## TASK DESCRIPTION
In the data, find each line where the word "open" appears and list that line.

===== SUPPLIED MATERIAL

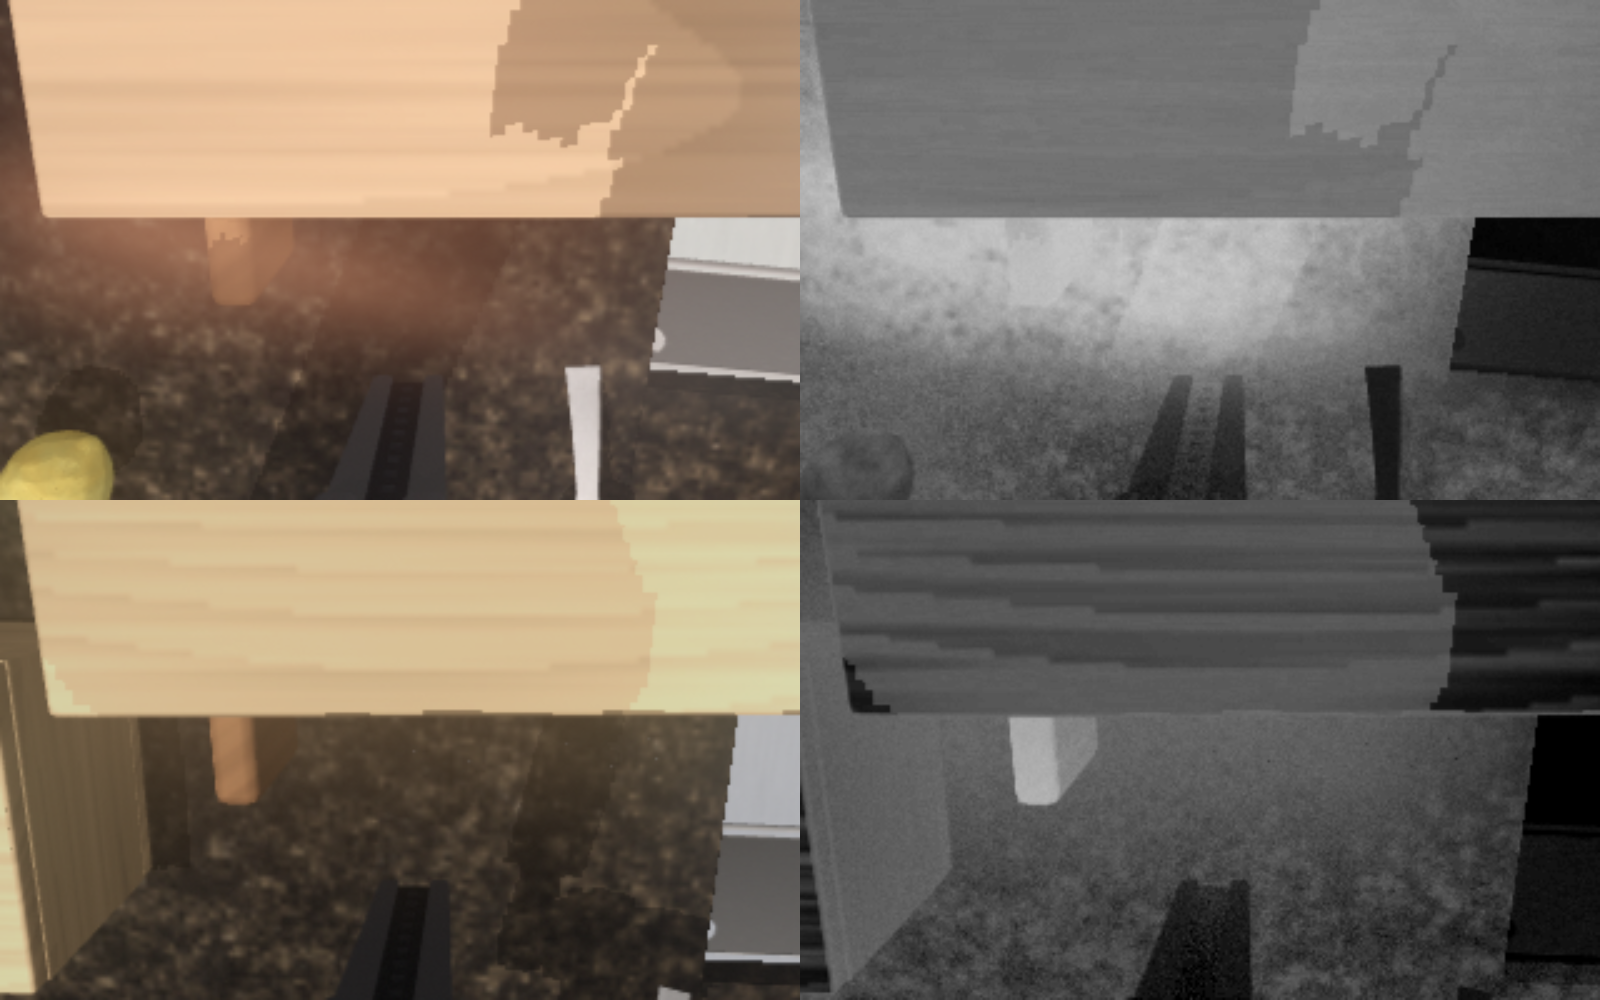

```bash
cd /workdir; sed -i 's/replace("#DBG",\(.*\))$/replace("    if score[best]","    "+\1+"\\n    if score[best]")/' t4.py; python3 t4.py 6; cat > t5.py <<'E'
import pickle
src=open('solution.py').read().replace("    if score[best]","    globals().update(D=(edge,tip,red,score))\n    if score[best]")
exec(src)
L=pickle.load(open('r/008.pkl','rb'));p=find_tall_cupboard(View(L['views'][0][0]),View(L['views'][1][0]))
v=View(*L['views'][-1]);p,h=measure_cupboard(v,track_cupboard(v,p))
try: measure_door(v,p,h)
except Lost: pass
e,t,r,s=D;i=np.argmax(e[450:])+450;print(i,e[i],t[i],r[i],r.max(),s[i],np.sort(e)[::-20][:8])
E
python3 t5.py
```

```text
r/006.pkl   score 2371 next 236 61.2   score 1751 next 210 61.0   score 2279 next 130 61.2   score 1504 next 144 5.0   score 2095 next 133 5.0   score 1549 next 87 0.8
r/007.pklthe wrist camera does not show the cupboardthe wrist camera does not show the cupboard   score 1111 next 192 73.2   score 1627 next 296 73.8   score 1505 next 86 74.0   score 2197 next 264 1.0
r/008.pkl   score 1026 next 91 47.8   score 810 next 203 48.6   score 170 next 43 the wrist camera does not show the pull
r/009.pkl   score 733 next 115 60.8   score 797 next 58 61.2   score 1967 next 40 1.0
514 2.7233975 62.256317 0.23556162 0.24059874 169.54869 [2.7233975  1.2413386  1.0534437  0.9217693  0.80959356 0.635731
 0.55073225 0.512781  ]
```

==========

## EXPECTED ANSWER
src=open('solution.py').read().replace("    if score[best]","    globals().update(D=(edge,tip,red,score))\n    if score[best]")
L=pickle.load(open('r/008.pkl','rb'));p=find_tall_cupboard(View(L['views'][0][0]),View(L['views'][1][0]))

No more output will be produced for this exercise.